The forest lodge of the old chief of the Cascades was picturesque without and within. Outwardly, it was a mere tent of skins and curious pictography, under the shadows of gigantic trees, looking down on the glistening waters of the Columbia; inwardly, it was a museum of relics of the supposed era of the giant-killers, and of the deep regions of the tooth and claw; of Potlatches, masques and charms of medas and wabenoes; of curious pipes; of odd, curious feathers, and beautiful shells and feather-work and pearls. But, though all things here were rude and primitive, the old chief had a strong poetic sense, and the place and the arrangement of everything in it were very picturesque in its effect, and would have delighted an artist. On a hill near were grave-posts, and a sacred grove, in which were bark coffins in trees. Near by was an open field where the Indian hunters were accustomed to gather their peltries, and where visiting bands of Indians came to be hospitably entertained, and feasts were given à la mode de sauvage. From the plateau of the royal lodge ran long forest trails and pathways of blazed trees; and near the opening to the tent rose two poles, to indicate the royal rank of the occupant. These were ornamented with ideographic devices of a historical and religious character.
The family of Umatilla consisted of his squaw, an old woman partly demented, and Benjamin, who was now much of the time away with the schoolmaster.
The old chief was very kind to his unfortunate wife, and treated her like a child or a doll. Benjamin was about to take as his bride an Indian girl whom the English called Fair Cloud, and she was a frequent visitor at the tent.
To this patriarchal family Gretchen came one day, bringing her violin. Fair Cloud was there to receive her, and the crazy old squaw seemed to be made happy by the sight of her white face, and she did all that she could in her simple way to make her welcome. She gave her ornaments of shells, and pointed out to her a wabeno-tree, in whose tops spirits were supposed to whisper, and around which Indian visitors sometimes danced in the summer evenings.
The Indian maid was eager to hear the violin, but the old chief said: "It is the voice of the Merciful; let it be still-the god should not speak much."
He seemed to wish to reserve the influence of the instrument for the Potlatch, to make it an object of wonder and veneration for a time, that its voice might be more magical when it should be heard.
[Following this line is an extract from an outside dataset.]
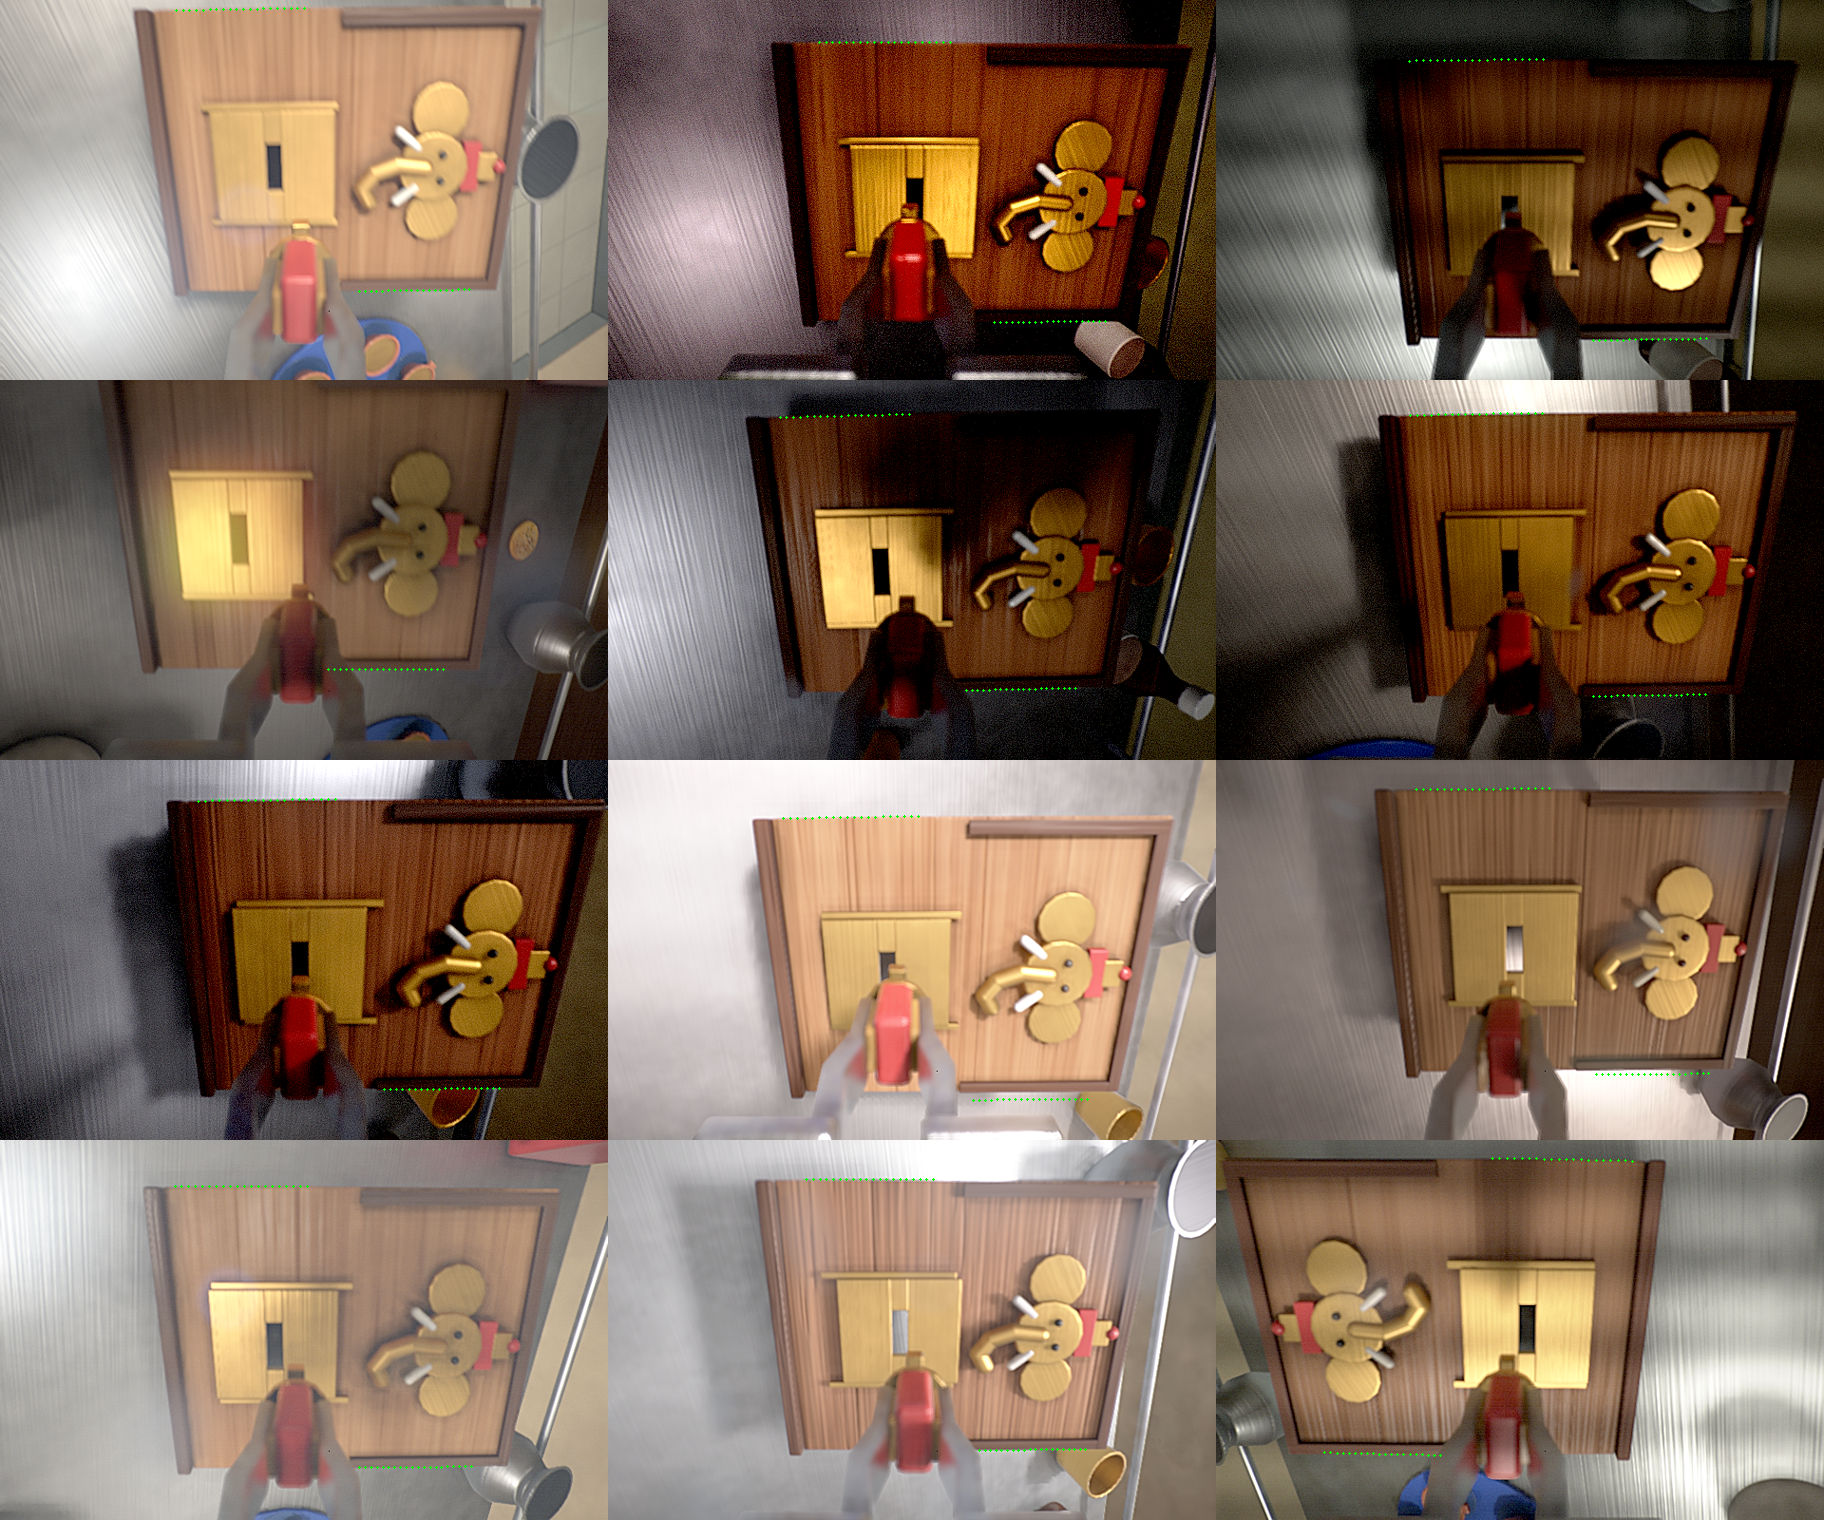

There was a kind of tambourine, ornamented with fan-like feathers, in the lodge. Fair Cloud used to play upon it, or rather shake it in a rhythmic way. There was also a war-drum in the lodge, and an Indian called Blackhoof used to beat it, and say:
"I walk upon the sky,
My war-drum 'tis you hear;
When the sun goes out at noon,
My war-drum 'tis you hear!
"When forkèd lightnings flash,
My war-drum 'tis you hear.
I walk upon the sky,
And call the clouds; be still,
My war-drum 'tis you hear!"
The tribes of the Oregon at this time were numerous but small. They consisted chiefly of the Chinooks, Vancouvers, the Walla Wallas, the Yacomars, the Spokans, the Cayuses, the Nez-Percés, the Skagits, the Cascades, and many tribes that were scarcely more than families. They were for the most part friendly with each other, and they found in the Oregon or Columbia a common fishing-ground, and a water-way to all their territories. They lived easily. The woods were full of game, and the river of salmon, and berries loaded the plateaus. Red whortleberries filled the woodland pastures and blackberries the margins of the woods.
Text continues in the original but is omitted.